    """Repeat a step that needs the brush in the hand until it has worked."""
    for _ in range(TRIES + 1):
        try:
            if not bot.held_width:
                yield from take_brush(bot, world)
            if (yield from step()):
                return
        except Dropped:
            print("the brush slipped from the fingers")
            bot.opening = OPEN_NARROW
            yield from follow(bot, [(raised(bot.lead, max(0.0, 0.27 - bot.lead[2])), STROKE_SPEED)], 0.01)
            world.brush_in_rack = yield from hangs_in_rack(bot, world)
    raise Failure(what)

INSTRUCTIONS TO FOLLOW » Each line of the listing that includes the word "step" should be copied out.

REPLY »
    """Repeat a step that needs the brush in the hand until it has worked."""
            if (yield from step()):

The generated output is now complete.